Stripe and Paradigm opened the public testnet for Tempo in December 2025 - a Layer 1 blockchain purpose-built for stablecoin payments. The platform features sub-second finality, dedicated payment lanes separated from general-purpose smart contract traffic, and built-in compliance and accounting system interoperability.
Industry Support
Early technical input came from OpenAI and Shopify, with Visa, Mastercard, and UBS subsequently joining as network participants.
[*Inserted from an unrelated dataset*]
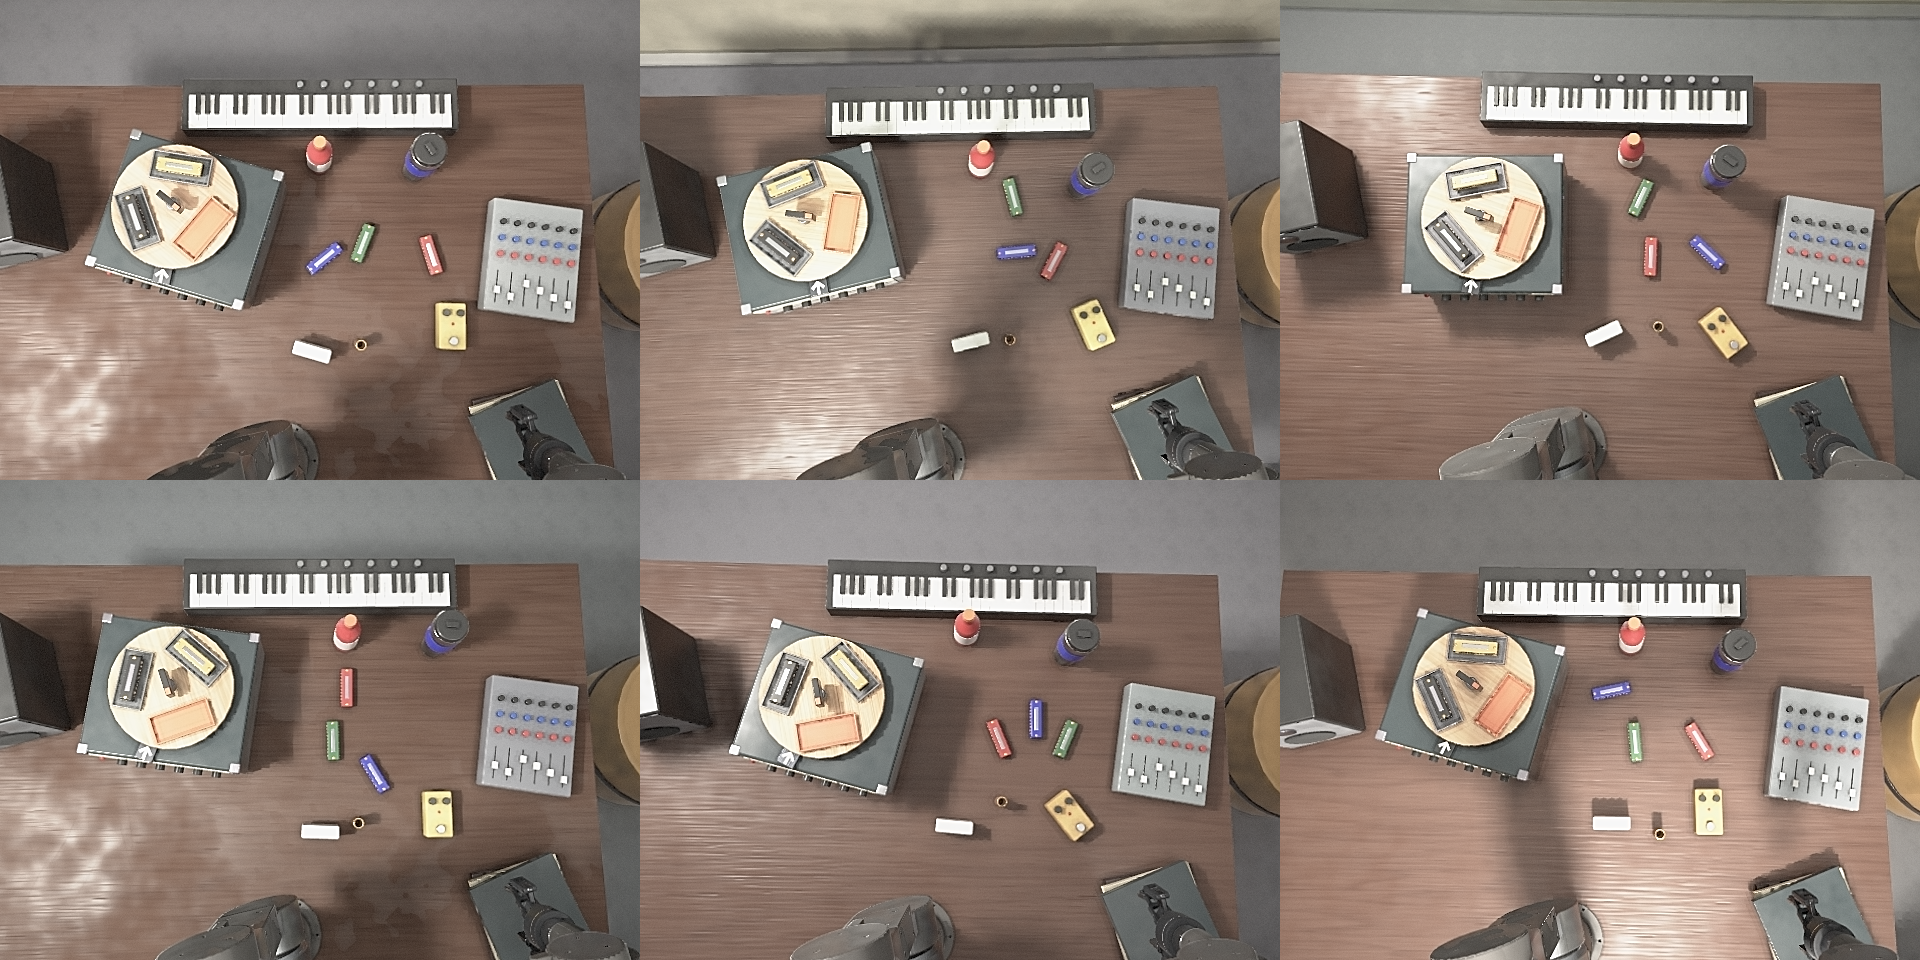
Klarna announced KlarnaUSD, the first bank-issued stablecoin to be built on Tempo - positioning the platform as multi-tenant infrastructure rather than a Stripe-only tool.
Settlement Architecture
Tempo is designed as a "neutral coordination layer" for cross-border payment settlement. Unlike general-purpose blockchains, its architecture prioritises payment-specific requirements: regulatory compliance hooks, accounting standard compatibility, and settlement finality guarantees. Stripe positioned Tempo as an alternative to correspondent banking for cross-border settlement.
What This Means
The world's largest private payment company building its own blockchain settlement layer is a watershed moment. If Tempo achieves adoption beyond Stripe's network, it creates an entirely new cross-border settlement rail that competes with SWIFT, correspondent banking, and existing card network settlement. The participation of Visa, Mastercard, and UBS suggests incumbents view Tempo as infrastructure to participate in rather than compete against.